Re: Adinatha Tamil Brahmi font

Posted: Thu Apr 19, 2012 7:22 pm
by virtualvinodh
Hi Vanisaac,

The font is specifically for the Tamil variant of Brahmi. Hence lacks conjunct support and other letters which are not present in Tamil-Brahmi. Only the letters present in Tamil-Brahmi have been included.

http://www.virtualvinodh.com/tamil-brahmi-lipi

We are in the process of creating a another font for Asokan Brahmi, which will cover the entire Brahmi Code chart along with full Conjunct support. It may take a few months more.

So do hold on :)

V

Re: Adinatha Tamil Brahmi font

Posted: Sat Apr 28, 2012 6:19 pm
by jamadagni
vanisaac wrote:I'll admit that I'm a bit disappointed with the lack of coverage.
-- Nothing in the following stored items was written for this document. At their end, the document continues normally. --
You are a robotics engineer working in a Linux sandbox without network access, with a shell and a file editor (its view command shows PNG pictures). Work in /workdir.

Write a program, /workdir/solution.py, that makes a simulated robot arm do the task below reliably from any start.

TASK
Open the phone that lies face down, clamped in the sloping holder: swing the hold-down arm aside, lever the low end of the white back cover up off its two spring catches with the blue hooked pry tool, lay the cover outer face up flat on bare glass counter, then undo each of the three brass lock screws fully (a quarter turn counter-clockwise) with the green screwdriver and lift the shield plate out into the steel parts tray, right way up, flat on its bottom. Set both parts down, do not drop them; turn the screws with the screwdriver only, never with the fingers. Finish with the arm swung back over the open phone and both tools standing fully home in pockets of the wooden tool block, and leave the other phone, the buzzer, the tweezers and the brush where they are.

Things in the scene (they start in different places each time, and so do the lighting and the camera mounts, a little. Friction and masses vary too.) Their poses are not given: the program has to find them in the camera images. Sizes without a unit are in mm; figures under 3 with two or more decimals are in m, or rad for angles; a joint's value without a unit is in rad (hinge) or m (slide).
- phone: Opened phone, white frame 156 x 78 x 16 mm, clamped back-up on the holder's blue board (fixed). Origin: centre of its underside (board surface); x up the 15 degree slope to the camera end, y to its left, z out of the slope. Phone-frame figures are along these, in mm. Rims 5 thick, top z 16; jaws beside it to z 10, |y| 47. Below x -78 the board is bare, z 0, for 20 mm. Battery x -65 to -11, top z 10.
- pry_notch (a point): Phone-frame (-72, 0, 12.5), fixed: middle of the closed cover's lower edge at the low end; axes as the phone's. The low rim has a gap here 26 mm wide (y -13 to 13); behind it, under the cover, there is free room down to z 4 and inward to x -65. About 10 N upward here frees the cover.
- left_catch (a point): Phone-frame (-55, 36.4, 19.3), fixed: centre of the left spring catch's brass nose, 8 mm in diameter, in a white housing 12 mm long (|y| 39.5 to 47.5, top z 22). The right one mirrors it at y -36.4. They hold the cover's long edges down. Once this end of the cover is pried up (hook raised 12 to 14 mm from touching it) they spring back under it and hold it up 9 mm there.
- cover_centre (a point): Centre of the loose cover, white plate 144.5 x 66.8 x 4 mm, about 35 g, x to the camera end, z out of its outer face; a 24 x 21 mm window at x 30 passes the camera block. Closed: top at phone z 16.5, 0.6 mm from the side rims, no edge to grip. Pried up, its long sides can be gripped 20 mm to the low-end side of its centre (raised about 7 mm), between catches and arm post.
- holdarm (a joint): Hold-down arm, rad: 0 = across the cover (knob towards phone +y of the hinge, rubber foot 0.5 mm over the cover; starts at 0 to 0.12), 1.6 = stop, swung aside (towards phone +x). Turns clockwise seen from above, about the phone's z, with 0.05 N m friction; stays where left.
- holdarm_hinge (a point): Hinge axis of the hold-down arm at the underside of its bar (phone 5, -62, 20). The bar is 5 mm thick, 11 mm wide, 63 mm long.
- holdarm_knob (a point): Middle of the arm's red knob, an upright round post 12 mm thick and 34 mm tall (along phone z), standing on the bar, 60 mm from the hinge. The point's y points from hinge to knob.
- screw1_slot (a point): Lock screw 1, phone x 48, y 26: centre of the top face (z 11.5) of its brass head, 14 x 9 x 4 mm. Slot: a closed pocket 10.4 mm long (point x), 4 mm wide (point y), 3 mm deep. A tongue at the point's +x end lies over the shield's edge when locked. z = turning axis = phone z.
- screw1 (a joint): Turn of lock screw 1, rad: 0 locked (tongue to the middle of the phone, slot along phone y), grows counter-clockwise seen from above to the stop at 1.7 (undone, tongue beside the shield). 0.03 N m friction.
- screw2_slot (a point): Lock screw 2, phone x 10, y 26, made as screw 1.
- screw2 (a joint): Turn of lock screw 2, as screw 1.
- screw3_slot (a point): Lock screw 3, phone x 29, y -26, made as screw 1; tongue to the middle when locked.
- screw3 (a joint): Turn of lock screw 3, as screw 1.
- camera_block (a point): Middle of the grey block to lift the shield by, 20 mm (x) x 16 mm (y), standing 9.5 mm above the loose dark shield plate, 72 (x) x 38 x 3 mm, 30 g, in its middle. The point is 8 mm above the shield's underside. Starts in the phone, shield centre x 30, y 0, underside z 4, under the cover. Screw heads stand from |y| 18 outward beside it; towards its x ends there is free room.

I'm seeing nothing mapped for candrabindu or anusvara; no independent or vowel sign L/R/LL/RR; no Kha/Ga/Gha, Cha/Jha, Ttha/Dda/Ddha, Tha/Da, Pha/Ba/Bha, and no numbers. I would have thought that the first functional Brahmi font (to my knowledge) would have been a bit more comprehensive. Sorry.
If you read my original post properly, you will find that I specifically say that this font caters to Tamil Brahmi which does not use the candrabindu etc which are specific to Sanskrit. So I feel your criticism is uncalled for.

Probably the only real thing missing which you correctly point is the numbers which I agree should be added in a proper font. We did call it beta, you know, so people can catch what we really missed out on. Thanks for pointing out that. We will try to include it before removing the beta tag.